A brick dropped from 78m high scaffold. what is the velocity as the brick hits the pavement? show work.

39.09987212 m/s There are a couple of ways to solve this problem. We can use the equation for the distance an object moves under a constant acceleration of 9.8 m/s^2, or we can calculate the kinetic energy an object will have after falling 78 meters and from there calculate the velocity. Let's first use the constant acceleration formula: d = 0.5 AT^2 78 m = 0.5 * 9.8 m/s^2 * T^2 78 m = 4.9 m/s^2 * T^2 15.91836735 s^2 = T^2 3.98978287 = T So we now know it takes 3.98978287 second for the brick to hit the ground. And at an acceleration of 9.8 m/s^2 we get: 3.98978287 s * 9.8 m/s^2 = 39.09987212 m/s Now let's try using the energy method. I will assume that the mass of the brick is 1 kg, but any non-zero value will do.
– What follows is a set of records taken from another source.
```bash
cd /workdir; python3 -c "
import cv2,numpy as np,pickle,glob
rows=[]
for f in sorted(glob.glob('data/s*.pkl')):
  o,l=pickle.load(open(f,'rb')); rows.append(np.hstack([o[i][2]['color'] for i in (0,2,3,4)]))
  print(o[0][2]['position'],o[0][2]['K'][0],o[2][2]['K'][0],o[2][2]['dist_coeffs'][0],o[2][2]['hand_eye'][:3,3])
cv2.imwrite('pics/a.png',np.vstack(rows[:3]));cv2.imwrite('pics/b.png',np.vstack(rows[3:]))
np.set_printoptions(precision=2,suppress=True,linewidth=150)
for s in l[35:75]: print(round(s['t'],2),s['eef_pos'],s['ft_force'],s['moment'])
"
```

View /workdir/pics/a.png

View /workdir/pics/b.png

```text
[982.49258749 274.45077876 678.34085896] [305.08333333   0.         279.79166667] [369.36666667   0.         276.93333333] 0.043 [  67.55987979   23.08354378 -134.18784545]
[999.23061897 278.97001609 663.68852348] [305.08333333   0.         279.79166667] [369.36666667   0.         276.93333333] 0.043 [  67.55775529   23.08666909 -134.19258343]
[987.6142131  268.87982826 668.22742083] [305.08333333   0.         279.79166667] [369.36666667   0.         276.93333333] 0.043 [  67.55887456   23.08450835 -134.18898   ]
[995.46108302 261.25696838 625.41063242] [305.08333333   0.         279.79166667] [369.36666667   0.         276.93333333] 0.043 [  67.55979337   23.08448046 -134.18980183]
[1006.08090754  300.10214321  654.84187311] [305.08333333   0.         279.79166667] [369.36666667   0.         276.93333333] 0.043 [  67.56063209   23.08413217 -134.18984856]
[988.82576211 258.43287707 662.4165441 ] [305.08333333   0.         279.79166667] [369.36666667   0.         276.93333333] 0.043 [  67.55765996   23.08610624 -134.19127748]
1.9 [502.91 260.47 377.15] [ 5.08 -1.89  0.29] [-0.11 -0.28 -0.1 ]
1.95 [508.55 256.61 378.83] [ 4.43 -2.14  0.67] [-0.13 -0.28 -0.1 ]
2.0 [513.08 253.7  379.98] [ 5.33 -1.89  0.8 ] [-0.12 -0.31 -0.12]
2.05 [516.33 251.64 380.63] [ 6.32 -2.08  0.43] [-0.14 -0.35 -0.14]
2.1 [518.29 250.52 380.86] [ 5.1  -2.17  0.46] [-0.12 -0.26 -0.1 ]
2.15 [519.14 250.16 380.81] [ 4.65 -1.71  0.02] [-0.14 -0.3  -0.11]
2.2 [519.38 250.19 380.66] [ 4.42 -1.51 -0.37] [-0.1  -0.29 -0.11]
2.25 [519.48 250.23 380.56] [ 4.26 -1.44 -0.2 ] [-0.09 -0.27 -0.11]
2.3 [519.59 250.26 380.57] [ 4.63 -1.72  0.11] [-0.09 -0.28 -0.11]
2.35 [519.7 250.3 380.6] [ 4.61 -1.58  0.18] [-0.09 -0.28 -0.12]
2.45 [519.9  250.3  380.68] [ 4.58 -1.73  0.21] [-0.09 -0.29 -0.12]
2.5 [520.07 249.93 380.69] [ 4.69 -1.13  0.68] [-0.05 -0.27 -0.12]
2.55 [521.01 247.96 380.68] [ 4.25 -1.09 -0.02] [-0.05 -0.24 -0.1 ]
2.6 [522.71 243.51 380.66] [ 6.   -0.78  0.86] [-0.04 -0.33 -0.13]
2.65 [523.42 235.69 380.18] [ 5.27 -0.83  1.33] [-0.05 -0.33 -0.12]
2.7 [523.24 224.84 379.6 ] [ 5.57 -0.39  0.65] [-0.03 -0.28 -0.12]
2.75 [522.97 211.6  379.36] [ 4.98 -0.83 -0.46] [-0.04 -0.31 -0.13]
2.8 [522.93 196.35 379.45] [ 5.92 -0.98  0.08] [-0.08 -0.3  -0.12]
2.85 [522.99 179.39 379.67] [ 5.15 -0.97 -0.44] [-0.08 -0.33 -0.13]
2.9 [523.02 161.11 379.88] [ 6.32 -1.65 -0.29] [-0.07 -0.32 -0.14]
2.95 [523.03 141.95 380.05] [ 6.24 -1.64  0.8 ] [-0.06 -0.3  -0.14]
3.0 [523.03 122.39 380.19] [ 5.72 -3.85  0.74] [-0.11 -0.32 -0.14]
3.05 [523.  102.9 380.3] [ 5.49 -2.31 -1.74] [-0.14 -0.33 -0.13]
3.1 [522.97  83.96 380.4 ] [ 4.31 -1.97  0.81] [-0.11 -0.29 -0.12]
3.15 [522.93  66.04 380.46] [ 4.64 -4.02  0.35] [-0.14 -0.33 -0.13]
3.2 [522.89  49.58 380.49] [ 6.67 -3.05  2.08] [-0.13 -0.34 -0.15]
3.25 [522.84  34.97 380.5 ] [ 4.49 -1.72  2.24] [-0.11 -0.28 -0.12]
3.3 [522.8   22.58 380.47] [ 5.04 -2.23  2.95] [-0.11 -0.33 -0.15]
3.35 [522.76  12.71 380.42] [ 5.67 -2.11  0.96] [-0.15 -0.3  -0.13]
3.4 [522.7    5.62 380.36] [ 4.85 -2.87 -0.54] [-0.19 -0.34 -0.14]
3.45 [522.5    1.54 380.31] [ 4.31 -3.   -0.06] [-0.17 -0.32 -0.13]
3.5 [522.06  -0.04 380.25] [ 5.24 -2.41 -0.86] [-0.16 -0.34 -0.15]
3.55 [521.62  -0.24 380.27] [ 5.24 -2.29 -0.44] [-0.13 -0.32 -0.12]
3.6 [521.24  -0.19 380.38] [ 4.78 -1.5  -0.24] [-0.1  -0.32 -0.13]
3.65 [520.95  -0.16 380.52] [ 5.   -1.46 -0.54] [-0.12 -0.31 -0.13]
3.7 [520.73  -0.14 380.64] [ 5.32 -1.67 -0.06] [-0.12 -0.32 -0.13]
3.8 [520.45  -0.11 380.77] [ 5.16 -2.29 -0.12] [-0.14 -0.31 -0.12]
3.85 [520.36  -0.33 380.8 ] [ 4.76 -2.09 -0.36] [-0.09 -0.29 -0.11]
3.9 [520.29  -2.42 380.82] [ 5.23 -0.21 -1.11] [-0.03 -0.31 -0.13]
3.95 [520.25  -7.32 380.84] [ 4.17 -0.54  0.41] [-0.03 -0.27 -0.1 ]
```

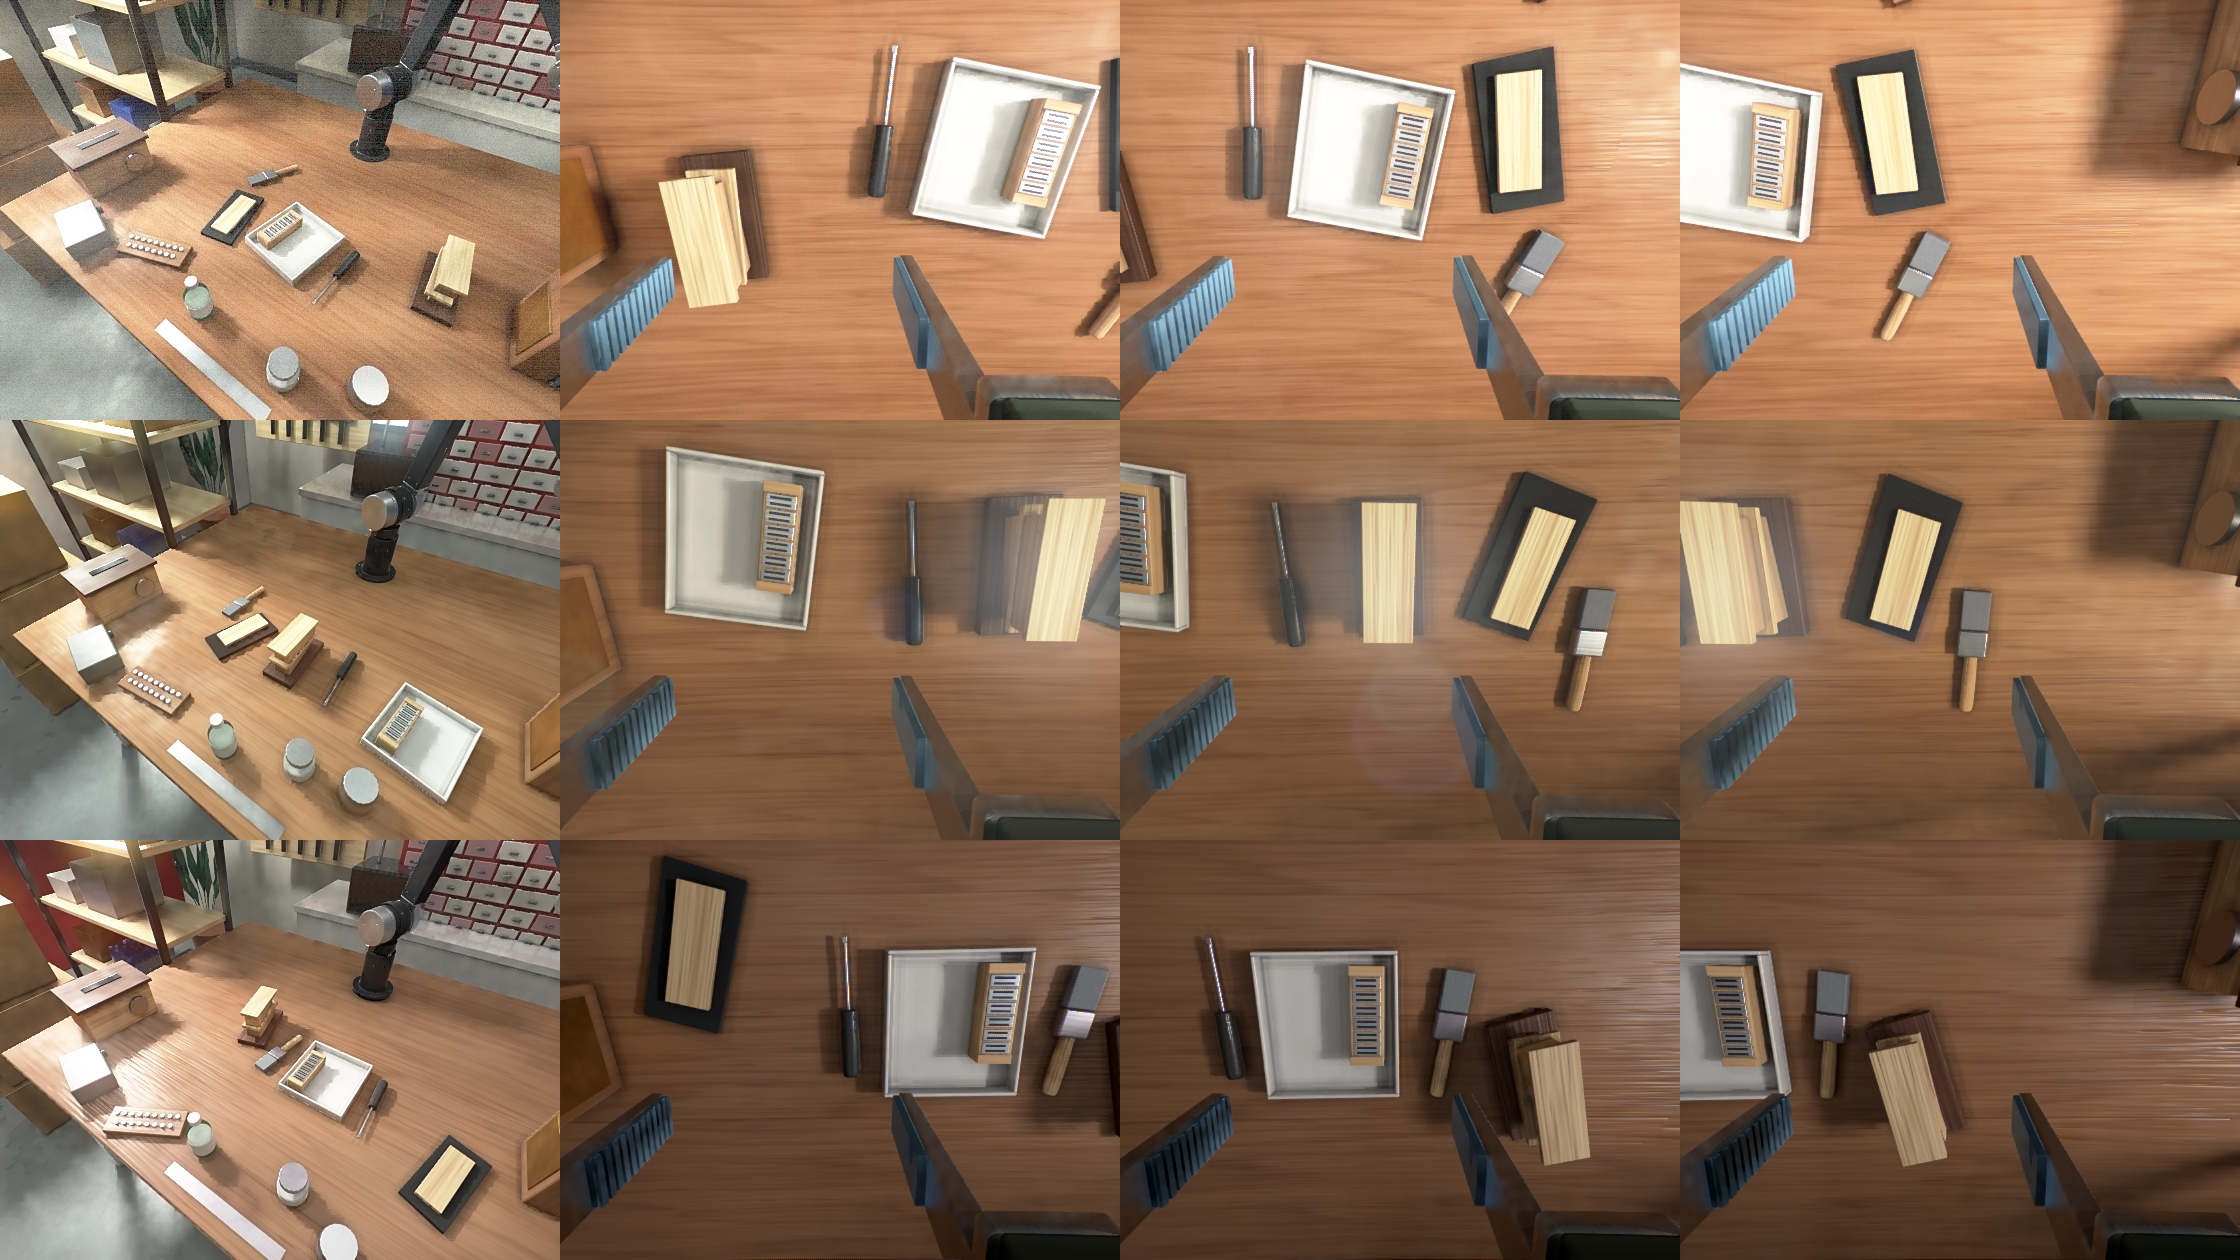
So 78 m * 9.8 m/s^2 * 1 kg = 764.4 kg*m^2/s^2 And kinetic energy is expressed as KE = 0.5 mv^2 So 764.4 kg*m^2/s^2 = 0.5 1 kg * v^2 764.4 kg*m^2/s^2 = 0.5 kg * v^2 1528.8 m^2/s^2 = v^2 39.09987212 m/s = v So the determine how long it takes and multiply by the acceleration method gives 39.09987212 m/s. And the use the energy to determine the velocity gives 39.09987212 m/s. So it doesn't matter which of the two methods you use. But, personally, I think the energy method is simpler, although the time method is more direct.